The final section in this paper looks at the effects of stressful situations on students’ ability to learn. This was a particular problem for the students in their final year at university, as illustrated by the following quotations:

  • “In the first three days I was set nine tasks and that was just scary … panic.”
  • “It was hard to cope, anxiety mostly … I am OK if I have one thing to concentrate on but, if there’s lots I don’t know where to start!  Horrible feeling knowing that you have so much to do … extremely stressful.”
  • “Very down lately … I’ll be glad when this term is over and I can catch up on some reading … The worst thing was getting a bad mark for [an exam] that made me feel I have a huge mountain to climb … Finding it tough going and running out of steam.”
  • Some students stopped doing any background reading “Simply because I don’t have time to do it.  If I tried to do it, I would stress myself out.”
  • “I’m just so scared!” before giving a seminar presentation and, afterwards, “They were quite tough on the presentations … had no positive comments, only criticisms, which made us all feel like crap”.
  • Another respondent confirmed the effect of negative feedback by saying that students felt "Torn apart".

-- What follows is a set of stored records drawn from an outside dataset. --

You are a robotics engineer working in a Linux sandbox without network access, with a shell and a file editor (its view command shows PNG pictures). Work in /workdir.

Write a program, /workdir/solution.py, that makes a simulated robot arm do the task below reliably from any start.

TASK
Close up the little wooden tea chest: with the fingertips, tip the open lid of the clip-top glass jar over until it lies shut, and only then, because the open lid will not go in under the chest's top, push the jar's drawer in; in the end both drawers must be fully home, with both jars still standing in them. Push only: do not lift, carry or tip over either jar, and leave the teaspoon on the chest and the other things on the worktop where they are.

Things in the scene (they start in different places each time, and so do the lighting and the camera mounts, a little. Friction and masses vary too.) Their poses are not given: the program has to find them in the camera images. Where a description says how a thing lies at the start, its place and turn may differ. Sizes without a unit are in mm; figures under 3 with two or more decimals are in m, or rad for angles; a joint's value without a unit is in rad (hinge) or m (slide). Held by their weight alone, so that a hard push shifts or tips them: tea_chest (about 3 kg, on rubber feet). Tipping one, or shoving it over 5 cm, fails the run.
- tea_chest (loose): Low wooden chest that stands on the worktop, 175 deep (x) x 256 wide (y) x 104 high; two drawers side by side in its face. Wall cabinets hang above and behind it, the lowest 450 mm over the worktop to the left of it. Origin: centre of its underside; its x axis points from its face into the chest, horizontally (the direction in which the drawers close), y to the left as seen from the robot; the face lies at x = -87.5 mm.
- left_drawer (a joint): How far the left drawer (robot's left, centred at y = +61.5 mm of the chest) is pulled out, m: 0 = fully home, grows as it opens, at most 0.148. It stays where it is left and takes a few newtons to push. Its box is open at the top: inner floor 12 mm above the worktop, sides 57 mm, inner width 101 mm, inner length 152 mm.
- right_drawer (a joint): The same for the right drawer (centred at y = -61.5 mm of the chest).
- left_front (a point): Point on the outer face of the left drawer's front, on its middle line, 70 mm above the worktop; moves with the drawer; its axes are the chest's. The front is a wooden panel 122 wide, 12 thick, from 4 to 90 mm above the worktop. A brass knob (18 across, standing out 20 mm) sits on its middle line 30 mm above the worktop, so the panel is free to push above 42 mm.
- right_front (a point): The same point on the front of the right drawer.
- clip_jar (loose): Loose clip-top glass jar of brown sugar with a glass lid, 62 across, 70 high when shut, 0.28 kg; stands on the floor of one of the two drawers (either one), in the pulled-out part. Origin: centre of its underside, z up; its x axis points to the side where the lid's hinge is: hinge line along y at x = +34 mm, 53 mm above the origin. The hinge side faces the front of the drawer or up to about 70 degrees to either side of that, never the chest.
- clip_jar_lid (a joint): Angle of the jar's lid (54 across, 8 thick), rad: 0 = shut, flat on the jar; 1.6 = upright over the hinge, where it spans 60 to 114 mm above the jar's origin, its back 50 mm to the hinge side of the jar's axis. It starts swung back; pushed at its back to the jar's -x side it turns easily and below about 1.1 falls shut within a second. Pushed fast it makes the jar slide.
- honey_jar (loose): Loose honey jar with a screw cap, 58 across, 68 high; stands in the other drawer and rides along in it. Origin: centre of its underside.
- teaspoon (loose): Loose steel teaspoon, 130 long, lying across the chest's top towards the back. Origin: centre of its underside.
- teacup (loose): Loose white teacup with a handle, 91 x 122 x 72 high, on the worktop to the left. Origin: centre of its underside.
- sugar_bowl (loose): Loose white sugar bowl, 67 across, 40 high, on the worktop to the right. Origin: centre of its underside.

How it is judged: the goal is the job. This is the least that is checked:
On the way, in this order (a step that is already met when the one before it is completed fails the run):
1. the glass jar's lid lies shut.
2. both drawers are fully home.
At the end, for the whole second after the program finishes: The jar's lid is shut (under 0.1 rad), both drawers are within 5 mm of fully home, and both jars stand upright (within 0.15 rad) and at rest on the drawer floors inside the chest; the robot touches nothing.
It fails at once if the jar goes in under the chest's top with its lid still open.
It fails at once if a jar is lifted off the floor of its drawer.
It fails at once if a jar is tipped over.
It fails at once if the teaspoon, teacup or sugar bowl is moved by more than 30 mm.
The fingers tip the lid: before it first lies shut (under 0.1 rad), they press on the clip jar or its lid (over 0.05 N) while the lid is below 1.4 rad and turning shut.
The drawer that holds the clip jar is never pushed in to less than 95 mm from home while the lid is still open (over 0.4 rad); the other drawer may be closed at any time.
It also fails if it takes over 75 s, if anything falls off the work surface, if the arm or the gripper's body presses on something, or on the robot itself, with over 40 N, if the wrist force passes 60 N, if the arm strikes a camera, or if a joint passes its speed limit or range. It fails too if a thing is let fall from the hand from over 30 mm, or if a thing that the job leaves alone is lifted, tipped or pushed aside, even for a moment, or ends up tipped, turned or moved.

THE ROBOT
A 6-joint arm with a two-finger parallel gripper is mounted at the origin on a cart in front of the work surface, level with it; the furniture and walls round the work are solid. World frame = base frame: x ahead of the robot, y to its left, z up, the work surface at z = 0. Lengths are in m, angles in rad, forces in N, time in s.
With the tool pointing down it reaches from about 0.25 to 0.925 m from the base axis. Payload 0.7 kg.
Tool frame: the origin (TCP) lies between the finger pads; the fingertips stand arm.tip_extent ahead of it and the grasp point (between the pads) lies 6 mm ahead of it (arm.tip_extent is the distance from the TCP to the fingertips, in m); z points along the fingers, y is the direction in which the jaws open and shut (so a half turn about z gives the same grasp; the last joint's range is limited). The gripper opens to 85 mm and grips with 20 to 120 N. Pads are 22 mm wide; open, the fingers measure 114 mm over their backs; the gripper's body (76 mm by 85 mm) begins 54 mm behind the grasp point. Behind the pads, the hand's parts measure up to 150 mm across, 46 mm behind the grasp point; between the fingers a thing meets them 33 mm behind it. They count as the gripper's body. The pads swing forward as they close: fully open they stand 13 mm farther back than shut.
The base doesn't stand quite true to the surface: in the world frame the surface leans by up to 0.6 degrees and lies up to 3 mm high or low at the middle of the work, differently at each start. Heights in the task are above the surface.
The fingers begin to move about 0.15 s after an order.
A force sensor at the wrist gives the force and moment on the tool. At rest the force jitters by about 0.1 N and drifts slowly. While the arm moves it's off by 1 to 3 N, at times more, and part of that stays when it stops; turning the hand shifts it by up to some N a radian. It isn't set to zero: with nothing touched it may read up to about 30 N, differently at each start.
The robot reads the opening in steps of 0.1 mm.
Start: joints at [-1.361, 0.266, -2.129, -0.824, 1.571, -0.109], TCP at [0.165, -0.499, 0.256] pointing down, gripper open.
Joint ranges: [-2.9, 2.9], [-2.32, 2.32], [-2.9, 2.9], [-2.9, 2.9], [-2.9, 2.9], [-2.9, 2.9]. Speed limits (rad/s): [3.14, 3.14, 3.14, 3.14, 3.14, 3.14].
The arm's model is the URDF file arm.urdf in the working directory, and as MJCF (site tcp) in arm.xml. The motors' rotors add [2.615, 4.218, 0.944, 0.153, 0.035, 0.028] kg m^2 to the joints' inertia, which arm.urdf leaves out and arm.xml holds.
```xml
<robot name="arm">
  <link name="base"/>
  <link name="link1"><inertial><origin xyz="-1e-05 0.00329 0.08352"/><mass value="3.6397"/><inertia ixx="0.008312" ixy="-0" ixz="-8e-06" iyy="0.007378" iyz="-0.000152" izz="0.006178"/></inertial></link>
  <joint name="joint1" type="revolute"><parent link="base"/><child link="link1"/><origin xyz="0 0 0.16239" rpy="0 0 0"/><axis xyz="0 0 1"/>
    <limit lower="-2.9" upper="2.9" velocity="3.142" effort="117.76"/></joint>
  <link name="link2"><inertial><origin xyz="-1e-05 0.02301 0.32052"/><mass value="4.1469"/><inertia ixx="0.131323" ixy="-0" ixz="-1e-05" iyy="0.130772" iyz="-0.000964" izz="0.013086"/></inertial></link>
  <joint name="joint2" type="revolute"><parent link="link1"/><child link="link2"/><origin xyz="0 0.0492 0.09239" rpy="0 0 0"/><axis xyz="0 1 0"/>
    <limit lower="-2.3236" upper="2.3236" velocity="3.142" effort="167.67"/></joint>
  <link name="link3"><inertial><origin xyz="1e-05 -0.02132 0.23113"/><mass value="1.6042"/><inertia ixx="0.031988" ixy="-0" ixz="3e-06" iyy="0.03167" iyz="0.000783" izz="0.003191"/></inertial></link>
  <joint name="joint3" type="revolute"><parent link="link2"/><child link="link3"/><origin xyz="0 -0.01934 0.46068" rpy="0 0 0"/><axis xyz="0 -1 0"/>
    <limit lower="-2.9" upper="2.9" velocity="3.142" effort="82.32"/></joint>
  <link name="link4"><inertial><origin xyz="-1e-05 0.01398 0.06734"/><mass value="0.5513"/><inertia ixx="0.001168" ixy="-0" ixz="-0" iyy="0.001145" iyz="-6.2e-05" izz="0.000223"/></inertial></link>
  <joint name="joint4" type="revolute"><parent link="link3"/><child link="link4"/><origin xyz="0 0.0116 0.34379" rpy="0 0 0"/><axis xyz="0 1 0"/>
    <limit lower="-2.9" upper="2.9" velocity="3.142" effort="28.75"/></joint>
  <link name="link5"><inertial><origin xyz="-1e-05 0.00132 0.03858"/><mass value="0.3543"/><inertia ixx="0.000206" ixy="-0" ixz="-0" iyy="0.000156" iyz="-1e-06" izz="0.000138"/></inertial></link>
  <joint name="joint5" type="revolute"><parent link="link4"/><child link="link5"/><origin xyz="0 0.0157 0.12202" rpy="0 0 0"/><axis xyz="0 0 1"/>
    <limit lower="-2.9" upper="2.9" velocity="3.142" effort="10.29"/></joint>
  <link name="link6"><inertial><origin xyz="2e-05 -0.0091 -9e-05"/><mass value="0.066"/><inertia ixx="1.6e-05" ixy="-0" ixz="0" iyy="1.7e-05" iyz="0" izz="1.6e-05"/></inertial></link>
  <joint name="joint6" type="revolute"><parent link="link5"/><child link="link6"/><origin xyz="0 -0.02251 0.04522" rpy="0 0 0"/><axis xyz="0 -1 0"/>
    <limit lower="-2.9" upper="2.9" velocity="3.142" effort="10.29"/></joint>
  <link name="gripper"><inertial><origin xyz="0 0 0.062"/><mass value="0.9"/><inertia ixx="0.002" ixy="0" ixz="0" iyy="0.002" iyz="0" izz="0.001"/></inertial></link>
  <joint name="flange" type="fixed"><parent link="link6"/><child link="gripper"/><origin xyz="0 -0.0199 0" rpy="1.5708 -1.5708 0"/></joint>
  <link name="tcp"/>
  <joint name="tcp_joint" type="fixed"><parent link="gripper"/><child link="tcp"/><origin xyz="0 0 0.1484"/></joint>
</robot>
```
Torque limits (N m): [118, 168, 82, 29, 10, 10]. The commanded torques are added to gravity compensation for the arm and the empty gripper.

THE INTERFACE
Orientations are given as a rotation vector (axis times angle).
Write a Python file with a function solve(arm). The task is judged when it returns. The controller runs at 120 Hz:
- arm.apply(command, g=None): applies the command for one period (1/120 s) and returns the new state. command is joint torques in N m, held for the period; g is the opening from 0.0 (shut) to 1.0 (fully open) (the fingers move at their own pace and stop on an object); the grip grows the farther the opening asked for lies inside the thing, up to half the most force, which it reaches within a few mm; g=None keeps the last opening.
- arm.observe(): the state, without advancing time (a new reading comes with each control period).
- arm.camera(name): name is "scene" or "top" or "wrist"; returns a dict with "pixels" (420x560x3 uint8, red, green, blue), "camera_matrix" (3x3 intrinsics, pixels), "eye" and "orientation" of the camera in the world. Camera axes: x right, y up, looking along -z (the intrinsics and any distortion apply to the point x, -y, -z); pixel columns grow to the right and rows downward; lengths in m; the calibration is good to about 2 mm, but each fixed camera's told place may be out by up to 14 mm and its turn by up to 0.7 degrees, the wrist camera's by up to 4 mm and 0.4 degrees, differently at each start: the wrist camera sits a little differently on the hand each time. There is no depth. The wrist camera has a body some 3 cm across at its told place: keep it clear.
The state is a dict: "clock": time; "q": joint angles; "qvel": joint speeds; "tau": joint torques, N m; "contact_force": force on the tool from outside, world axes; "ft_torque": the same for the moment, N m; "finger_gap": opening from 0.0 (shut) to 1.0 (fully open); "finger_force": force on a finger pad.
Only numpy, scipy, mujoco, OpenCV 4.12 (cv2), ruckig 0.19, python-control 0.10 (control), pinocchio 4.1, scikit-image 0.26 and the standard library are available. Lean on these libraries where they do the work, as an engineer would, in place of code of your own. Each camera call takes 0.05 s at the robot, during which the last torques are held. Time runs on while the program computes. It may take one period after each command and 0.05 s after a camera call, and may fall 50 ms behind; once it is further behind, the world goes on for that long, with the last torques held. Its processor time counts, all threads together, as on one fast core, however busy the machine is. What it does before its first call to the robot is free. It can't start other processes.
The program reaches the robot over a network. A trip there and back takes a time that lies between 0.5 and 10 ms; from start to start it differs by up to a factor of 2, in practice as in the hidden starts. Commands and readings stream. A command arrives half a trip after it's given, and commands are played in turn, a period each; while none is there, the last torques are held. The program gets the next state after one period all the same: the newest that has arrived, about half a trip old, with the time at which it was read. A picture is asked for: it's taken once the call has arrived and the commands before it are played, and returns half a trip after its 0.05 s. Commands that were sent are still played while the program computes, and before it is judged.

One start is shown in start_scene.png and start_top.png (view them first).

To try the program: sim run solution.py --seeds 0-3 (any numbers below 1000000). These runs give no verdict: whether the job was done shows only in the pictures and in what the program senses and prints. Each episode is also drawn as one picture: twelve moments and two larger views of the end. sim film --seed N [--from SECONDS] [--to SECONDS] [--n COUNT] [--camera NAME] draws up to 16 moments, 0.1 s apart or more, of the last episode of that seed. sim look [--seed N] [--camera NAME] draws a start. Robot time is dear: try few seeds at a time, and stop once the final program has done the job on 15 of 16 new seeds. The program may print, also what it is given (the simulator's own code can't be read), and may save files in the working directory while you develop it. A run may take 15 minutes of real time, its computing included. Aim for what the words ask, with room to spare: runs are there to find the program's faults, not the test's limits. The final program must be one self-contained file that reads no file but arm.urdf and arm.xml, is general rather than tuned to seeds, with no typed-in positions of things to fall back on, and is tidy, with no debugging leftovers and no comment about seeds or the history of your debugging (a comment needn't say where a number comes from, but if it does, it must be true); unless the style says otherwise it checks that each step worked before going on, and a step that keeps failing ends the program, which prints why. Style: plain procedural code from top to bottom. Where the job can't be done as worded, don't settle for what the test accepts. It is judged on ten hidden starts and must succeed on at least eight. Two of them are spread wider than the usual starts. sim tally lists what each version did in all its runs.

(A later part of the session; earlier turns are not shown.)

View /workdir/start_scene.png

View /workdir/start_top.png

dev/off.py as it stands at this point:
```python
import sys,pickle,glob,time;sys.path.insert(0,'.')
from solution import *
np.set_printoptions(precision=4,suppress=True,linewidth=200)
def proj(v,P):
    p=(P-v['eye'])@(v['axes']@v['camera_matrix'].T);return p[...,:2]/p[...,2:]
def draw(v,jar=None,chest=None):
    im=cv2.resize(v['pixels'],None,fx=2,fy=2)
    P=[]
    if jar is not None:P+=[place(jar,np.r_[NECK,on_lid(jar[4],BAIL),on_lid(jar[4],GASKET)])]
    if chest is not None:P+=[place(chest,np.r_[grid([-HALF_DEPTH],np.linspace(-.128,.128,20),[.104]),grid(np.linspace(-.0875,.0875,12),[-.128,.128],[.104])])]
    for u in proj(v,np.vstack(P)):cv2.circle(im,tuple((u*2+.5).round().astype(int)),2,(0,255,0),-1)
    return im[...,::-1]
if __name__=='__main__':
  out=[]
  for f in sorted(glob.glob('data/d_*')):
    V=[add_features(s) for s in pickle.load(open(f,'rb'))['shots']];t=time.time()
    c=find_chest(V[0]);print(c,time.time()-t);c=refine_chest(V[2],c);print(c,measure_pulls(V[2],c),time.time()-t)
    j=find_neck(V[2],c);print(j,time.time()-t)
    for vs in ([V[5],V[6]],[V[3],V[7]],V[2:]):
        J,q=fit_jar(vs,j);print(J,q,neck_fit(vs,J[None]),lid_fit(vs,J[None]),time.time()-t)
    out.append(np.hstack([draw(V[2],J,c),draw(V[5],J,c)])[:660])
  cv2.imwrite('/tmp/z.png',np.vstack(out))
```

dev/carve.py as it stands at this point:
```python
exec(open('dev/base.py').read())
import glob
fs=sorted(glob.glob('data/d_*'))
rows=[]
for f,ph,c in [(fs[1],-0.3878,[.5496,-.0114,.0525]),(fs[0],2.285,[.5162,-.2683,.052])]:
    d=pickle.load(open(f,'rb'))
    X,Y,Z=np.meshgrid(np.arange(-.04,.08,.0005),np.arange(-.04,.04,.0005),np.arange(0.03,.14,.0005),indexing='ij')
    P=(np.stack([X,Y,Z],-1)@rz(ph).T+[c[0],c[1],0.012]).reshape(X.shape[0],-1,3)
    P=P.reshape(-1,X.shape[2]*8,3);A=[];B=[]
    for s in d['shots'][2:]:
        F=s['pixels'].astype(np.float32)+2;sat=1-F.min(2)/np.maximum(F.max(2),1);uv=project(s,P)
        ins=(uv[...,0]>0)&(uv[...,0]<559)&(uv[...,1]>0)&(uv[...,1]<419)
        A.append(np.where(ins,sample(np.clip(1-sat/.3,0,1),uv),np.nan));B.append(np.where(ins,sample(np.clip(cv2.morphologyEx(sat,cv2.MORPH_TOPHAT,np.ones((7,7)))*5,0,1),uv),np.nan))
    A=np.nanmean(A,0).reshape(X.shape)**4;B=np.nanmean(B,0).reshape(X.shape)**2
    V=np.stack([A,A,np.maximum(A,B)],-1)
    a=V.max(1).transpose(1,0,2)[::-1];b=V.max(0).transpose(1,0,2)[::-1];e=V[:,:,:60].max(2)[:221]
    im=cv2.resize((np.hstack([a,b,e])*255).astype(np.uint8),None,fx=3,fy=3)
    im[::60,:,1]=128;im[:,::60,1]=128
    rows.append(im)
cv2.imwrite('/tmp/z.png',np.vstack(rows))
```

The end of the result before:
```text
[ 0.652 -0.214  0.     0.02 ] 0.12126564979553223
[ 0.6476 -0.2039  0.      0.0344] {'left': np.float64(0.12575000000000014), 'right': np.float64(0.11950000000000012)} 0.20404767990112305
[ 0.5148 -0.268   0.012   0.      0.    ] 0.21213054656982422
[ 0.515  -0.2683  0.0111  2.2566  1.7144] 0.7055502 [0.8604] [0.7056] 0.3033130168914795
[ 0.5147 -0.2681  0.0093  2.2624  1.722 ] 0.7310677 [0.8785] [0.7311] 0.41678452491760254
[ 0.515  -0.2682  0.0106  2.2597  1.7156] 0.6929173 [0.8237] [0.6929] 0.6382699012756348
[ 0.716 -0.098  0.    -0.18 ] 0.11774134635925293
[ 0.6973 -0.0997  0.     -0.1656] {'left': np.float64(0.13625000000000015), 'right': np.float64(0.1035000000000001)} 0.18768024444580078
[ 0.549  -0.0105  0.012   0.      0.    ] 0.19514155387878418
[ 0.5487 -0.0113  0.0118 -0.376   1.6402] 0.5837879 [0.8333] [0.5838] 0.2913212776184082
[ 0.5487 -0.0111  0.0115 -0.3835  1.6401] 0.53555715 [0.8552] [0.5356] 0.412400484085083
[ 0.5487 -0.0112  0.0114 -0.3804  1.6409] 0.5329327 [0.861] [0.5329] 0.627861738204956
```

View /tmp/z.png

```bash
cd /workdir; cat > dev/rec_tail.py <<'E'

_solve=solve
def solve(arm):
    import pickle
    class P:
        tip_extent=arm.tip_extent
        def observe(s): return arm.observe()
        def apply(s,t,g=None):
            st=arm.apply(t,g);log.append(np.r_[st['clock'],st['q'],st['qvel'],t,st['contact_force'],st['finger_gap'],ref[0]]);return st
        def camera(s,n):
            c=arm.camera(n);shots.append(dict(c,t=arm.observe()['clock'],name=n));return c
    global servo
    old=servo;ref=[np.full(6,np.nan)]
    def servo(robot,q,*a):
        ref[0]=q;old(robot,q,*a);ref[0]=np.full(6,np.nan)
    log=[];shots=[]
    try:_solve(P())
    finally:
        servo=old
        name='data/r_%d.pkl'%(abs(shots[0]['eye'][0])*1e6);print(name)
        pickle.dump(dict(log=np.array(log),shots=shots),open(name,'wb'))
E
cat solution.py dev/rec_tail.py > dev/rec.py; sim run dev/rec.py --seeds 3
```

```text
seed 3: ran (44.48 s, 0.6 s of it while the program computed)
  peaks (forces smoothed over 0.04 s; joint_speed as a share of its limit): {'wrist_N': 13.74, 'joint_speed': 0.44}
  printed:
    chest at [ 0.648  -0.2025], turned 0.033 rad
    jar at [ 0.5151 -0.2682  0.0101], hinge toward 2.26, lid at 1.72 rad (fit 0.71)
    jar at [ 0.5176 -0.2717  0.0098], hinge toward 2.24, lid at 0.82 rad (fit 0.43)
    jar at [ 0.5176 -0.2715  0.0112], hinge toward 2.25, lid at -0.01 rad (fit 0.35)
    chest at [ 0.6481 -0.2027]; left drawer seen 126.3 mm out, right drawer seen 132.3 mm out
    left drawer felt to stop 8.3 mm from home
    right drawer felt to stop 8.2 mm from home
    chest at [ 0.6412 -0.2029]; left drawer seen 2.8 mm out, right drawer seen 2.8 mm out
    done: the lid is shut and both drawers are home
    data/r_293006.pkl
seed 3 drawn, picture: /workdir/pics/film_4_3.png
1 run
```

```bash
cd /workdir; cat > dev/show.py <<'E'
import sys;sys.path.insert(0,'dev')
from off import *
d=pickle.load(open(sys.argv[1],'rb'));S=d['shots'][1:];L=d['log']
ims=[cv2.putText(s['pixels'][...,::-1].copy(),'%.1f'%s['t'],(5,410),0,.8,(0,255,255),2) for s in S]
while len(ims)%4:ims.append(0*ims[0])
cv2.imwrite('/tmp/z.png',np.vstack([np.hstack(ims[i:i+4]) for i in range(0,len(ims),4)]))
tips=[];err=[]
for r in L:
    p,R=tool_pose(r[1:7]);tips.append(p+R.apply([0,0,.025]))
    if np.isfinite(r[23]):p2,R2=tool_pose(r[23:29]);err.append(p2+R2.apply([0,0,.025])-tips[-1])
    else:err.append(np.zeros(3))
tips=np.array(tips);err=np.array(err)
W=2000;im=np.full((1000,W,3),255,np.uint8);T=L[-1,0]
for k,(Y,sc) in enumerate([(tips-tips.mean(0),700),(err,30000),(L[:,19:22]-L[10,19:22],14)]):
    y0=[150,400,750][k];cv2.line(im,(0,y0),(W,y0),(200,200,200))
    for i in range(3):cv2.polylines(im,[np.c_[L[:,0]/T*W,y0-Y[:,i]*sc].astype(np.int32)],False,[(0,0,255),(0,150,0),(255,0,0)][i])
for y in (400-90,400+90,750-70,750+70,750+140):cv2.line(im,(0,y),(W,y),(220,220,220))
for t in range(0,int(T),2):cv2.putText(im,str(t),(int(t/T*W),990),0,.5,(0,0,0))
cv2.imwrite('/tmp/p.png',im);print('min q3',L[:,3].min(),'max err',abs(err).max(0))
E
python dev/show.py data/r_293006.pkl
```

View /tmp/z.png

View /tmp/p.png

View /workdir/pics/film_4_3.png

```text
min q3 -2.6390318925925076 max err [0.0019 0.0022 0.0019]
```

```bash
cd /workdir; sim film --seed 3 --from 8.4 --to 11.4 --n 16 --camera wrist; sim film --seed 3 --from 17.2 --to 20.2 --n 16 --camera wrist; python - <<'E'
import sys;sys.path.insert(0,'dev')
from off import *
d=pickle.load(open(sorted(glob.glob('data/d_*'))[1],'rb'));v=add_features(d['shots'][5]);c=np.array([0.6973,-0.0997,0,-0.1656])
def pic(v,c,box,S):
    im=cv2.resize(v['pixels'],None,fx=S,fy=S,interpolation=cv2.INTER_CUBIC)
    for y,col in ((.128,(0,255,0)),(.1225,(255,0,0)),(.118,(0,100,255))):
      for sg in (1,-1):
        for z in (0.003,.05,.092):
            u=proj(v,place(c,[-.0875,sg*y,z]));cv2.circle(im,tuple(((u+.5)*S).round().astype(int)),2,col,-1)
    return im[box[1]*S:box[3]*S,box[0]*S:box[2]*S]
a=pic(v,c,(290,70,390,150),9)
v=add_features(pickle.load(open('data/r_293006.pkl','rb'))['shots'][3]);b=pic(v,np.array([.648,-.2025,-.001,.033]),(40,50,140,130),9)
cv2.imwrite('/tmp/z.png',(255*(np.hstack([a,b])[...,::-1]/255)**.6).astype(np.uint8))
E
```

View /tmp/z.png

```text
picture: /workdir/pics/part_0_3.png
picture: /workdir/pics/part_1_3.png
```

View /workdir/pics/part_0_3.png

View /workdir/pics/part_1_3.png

A workload which students found burdensome resulted in high levels of stress and this, coupled with negative feedback in the form of poor exam results or criticism of their presentations, left them struggling emotionally.  Under these circumstances learning was “tough going” and some students abandoned background reading altogether.

The neurobiology

The stress response consists of a series of coordinated behavioural and physiological manifestations that promote survival (Gold, 2005).  To a large extent these manifestations are orchestrated by the amygdala, which drives cognitive programmes away from those that are complex, sequence dependent and integrative to those that are well-rehearsed, acquired during previous experiences of danger, and encoded to emerge readily in subsequent life-threatening situations (Fuster, 1991; LeDoux, 1995). In short, the stress response inhibits prefrontal cortical activity (Gold, 2005) and moves the individual’s behaviours towards simple, immediate responses to the environment.  This primitive, survival based response system is also triggered by social stress such as that described by students above (LeDoux et al, 1989).  During stress reactions, the individual will also set aside the propensity for complex behavioural and cognitive programs that may require concentration (Gold, 2005).  Over-stressed students are therefore less able to concentrate and to assimilate new information.  They are also less able to create flexible patterns of thinking and their planning ability is impaired.  Excessive stress is, therefore, counterproductive of learning.

Conclusion

This article had limited objectives but has, hopefully, demonstrated that there are neuroscientific reasons for seeking and taking seriously students’ perceptions of their learning experiences.  The way in which students experience their learning environments can significantly alter their ability to learn by affecting the neurobiological capabilities of their brains.  In short, it matters whether or not students are provided with interesting activities, with which they can engage, and whether or not they are happy or over-stressed.  It matters because engagement and emotions impact on the neurobiology of learning.  Neuroscience and education are very different disciplines and come from very different paradigms; one is a physical science, in which research tends to involve laboratory conditions or randomised controlled trials, and the other is a social science where research is often qualitative and conducted in naturalistic settings.  Yet both can make a useful contribution to our understanding of undergraduate learning.  There is, it seems, a richness of understanding to be gained from debating education in the light of neuroscientific knowledge, and perhaps also from debating neuroscience in the light of current educational theories.

Communication author: Dr Andrew Curran, Dept of Neurology, Alder Hey Hospital, Liverpool.